С этой ночи он усиленно начал готовиться к бегству. Жалел, что давно не приходят суда с плацдарма, что стежка фарватера заросла чертополохом торосов. Припрятывал сухари и огрызки сахара. С какой-то новой заботой, доставлявшей ему наслаждение, чистил и смазывал автомат.

Принятое решение позволяло ему теперь думать о смерти Елены без чувства вины. Больше того, он не верил, что там, на плацдарме, станется жив: разве будет он опасаться гибели! – и потому привык постепенно к мысли, что вскоре опять обретет с Еленкою равенство. Эта мысль приносила тревожную радость. Тайна, которую он выпестовал в душе, скрашивала тягостные дни, воспоминания о Елене, наполняя их новым, значимым и увлекающим содержанием.

Об Андрее старался не думать. Когда-то, когда ушел па плацдарм Чирок, Андрей заметил ему, Кольке: «Хоть ты-то меня не подводи». Теперь все менялось: теперь они не друзья… Конечно, он понимает, что служба и воинский долг зиждутся не на личных привязанностях и дружбе. Но разве он убегает в тыл? Разве идет не в самое пекло? В конце концов, месть за Елену, ненависть к гитлеровцам стоят того, чтоб нарушить однажды формальную букву устава. Что такое буква? Да будь в дисциплинарном уставе хоть во сто крат побольше статей, они все равно не смогли бы определить, объяснить и направить все то, что творится в его душе. Понять его сможет, пожалуй, один Андрей: он умница, и к тому же любил Елену. Ну, и Лемех, конечно. Да и все моряки, поймут! Значит, вины его перед ними не будет… После таких раздумий, в которых сомнения отпадали сами собой, Колька еще нетерпеливее ждал, когда придут, наконец, корабли.
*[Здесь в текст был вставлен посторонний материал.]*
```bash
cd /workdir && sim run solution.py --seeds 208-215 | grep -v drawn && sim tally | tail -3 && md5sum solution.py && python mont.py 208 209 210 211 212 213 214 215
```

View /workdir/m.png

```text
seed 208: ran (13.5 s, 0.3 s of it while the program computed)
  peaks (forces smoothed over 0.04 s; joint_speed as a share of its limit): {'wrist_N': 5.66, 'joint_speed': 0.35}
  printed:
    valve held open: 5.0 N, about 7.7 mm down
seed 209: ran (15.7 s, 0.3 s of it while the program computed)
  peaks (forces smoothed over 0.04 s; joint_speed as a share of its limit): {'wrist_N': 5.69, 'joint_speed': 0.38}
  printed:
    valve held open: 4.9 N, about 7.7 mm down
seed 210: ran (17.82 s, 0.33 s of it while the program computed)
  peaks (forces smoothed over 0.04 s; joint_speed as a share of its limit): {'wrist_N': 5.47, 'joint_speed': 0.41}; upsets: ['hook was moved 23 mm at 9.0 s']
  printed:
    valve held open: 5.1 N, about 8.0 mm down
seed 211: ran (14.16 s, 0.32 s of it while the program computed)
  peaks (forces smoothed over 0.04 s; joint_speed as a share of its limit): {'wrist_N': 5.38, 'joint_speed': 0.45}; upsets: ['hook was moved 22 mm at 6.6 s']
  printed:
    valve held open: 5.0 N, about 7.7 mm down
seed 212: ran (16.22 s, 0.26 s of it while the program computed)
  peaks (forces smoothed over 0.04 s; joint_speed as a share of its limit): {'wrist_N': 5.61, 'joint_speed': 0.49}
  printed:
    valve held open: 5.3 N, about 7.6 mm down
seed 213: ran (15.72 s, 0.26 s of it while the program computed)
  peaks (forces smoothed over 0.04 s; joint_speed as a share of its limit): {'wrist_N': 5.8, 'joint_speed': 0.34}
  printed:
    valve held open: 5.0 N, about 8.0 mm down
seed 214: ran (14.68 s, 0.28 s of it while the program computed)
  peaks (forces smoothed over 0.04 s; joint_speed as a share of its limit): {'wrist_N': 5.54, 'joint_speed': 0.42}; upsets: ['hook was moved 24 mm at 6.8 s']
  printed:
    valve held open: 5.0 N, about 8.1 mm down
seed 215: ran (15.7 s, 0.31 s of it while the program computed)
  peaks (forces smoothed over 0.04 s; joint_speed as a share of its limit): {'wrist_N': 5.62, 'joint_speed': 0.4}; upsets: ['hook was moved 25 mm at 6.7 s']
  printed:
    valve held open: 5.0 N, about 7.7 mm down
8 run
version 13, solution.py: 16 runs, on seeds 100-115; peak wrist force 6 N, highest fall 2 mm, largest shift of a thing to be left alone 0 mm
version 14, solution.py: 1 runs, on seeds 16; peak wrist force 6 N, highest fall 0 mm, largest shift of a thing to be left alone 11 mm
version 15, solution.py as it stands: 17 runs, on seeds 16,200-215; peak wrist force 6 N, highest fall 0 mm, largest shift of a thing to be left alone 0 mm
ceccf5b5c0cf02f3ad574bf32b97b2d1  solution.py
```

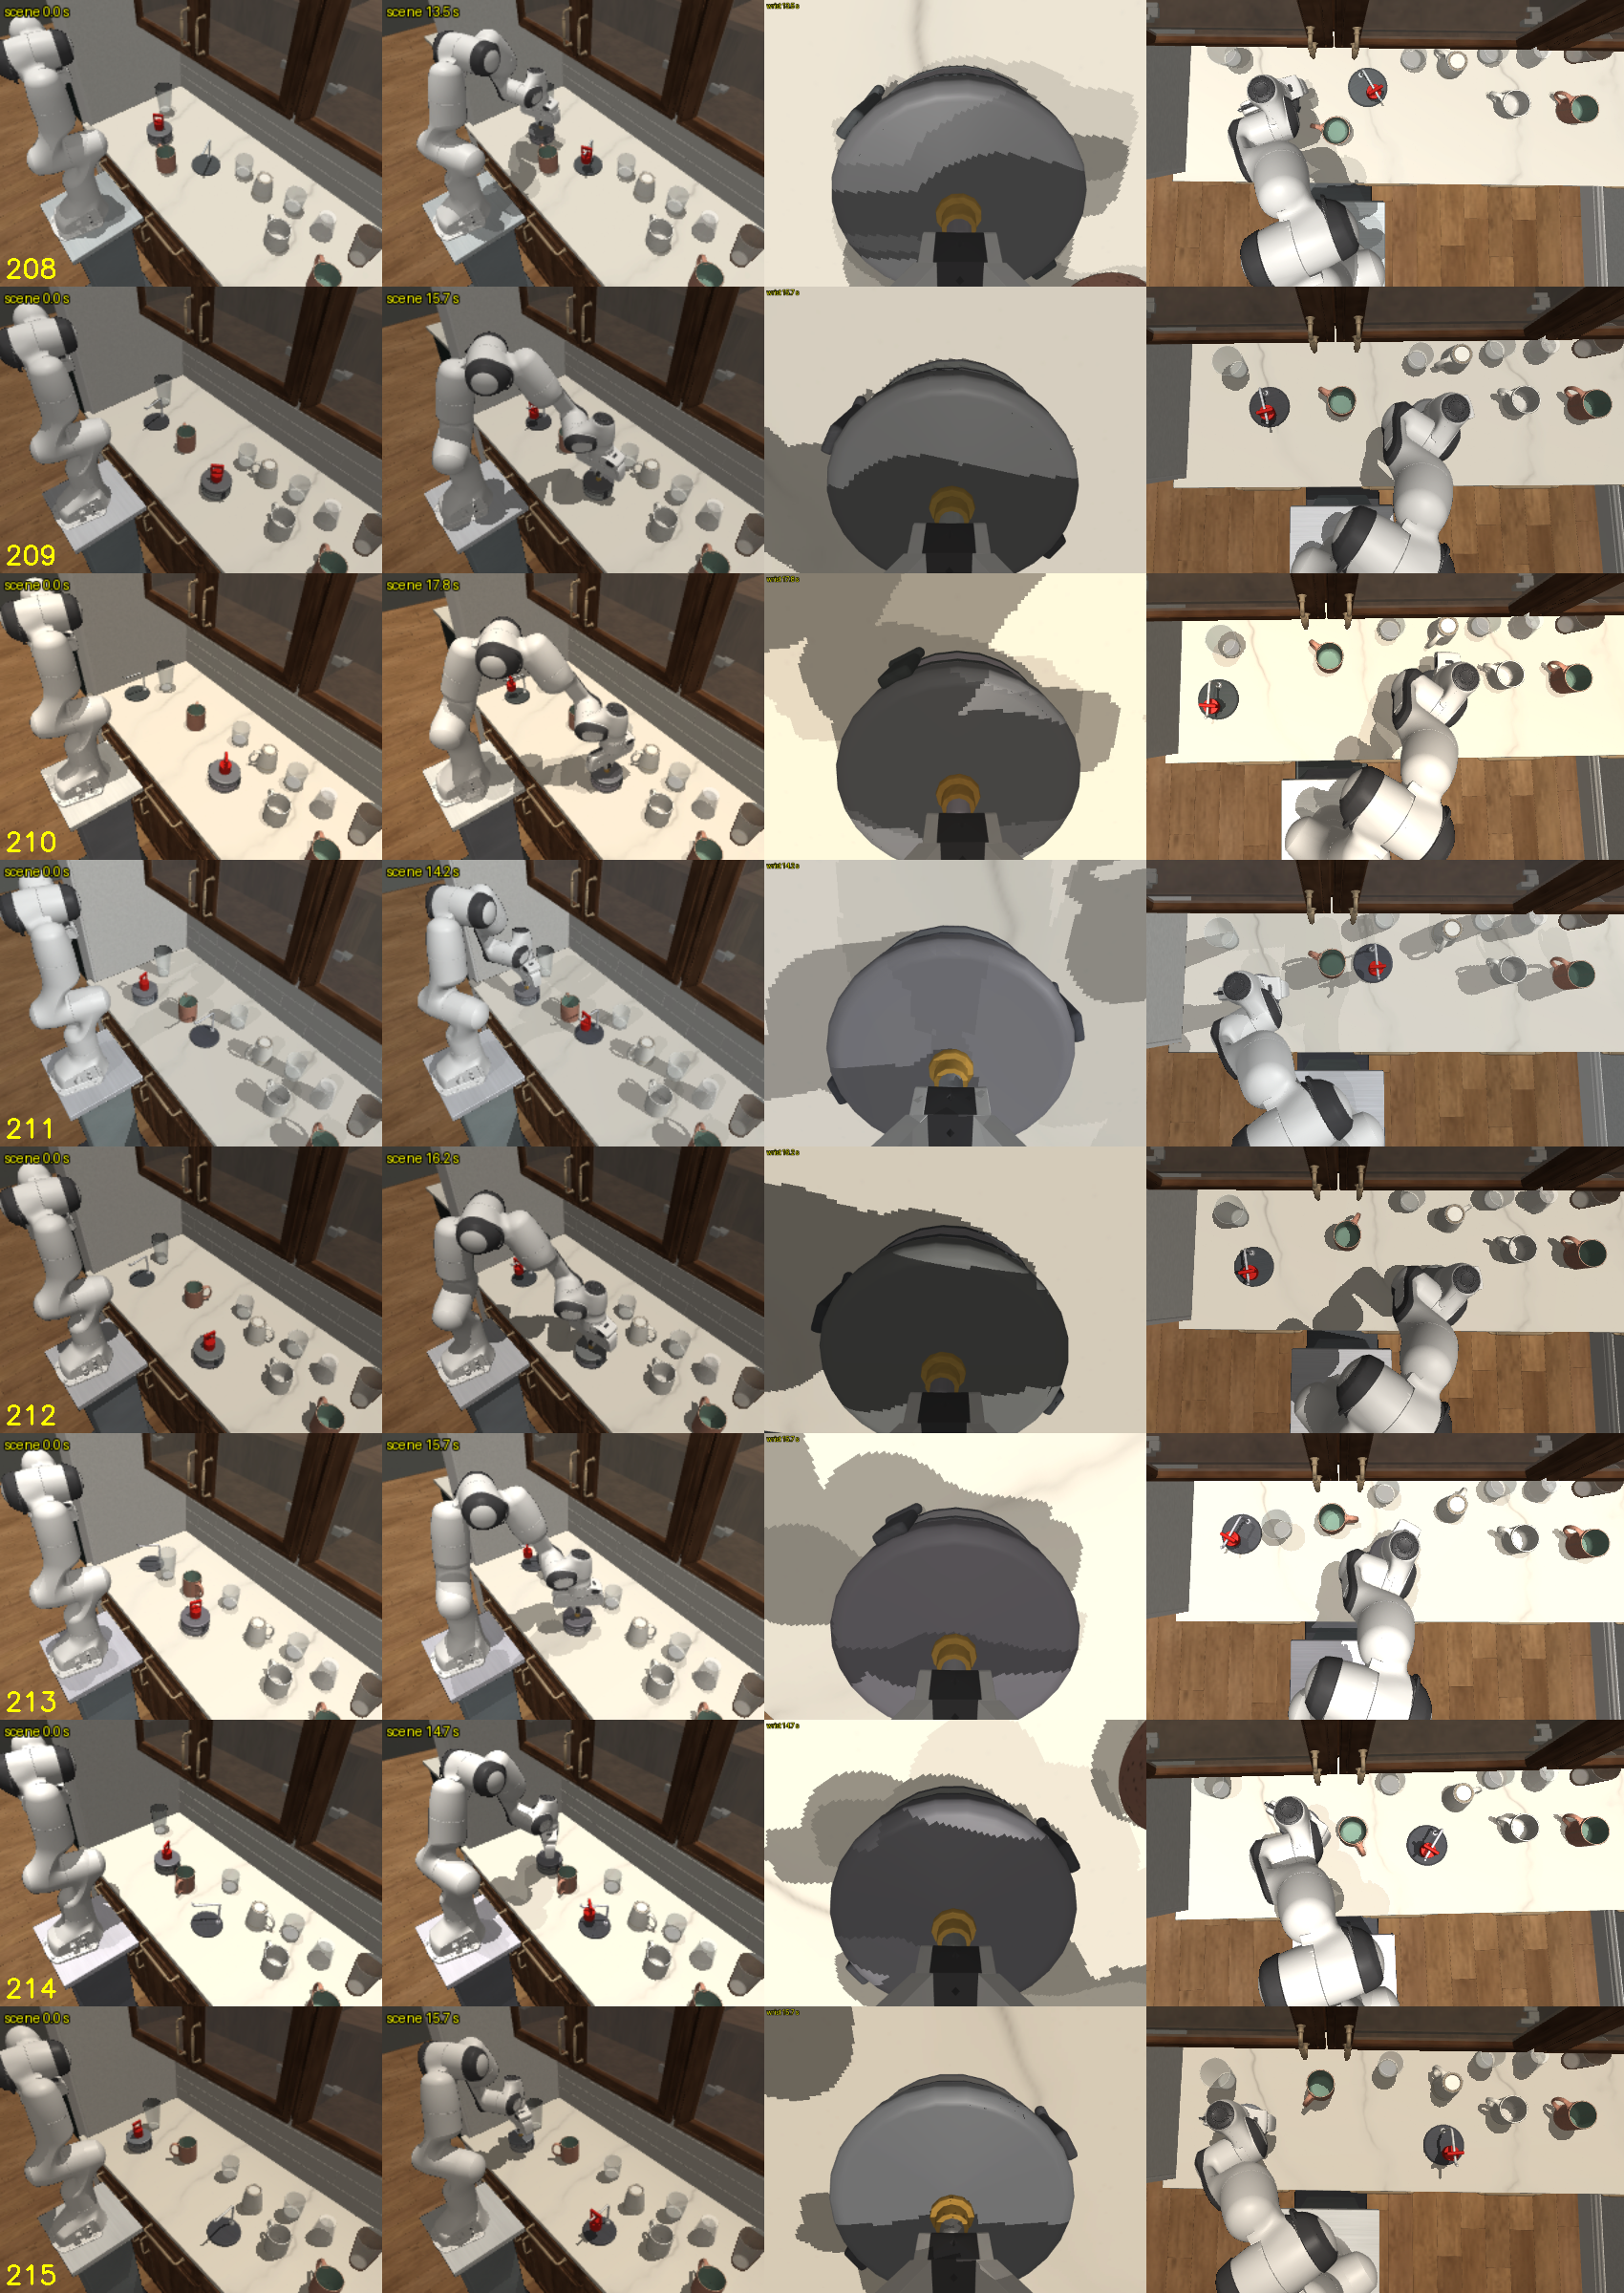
Он не смутился, встретив как-то Андрея возле причала. Тот сухо ответил на Колькино уставное приветствие, однако остановился. После нескольких незначащих фраз, как бы между прочим, обронил:

– Ты, я слышал, диски с патронами утерял?

– Ага… Должно быть, в снег уронил. Выдали мне уже новые.

– А старшина проверял потом, – тихо признался Андрей. – Докладывал, диски твои на месте.

Колька промолчал: правду сказать не мог, а лгать не хотелось. А Иволгин как-то грустно взглянул на него, не то спросил, не то догадался:

– Значит, запасец накапливаешь… – Колька отвел глаза. «Обо всем догадался Андрей или нет?» – напряженно соображал. Нарушая последние сомнения его и надежды, Андрей, задумчиво глядя на залив, устало добавил: – Два лишних диска с патронами и матрос при них, даже лихой – слабая помощь плацдарму… Скоро весна; по всему видно – начнутся бои. Плацдарму понадобятся орудия, танки, свежие войсковые части. И все это пойдет через нас. Вот о чем думать нужно!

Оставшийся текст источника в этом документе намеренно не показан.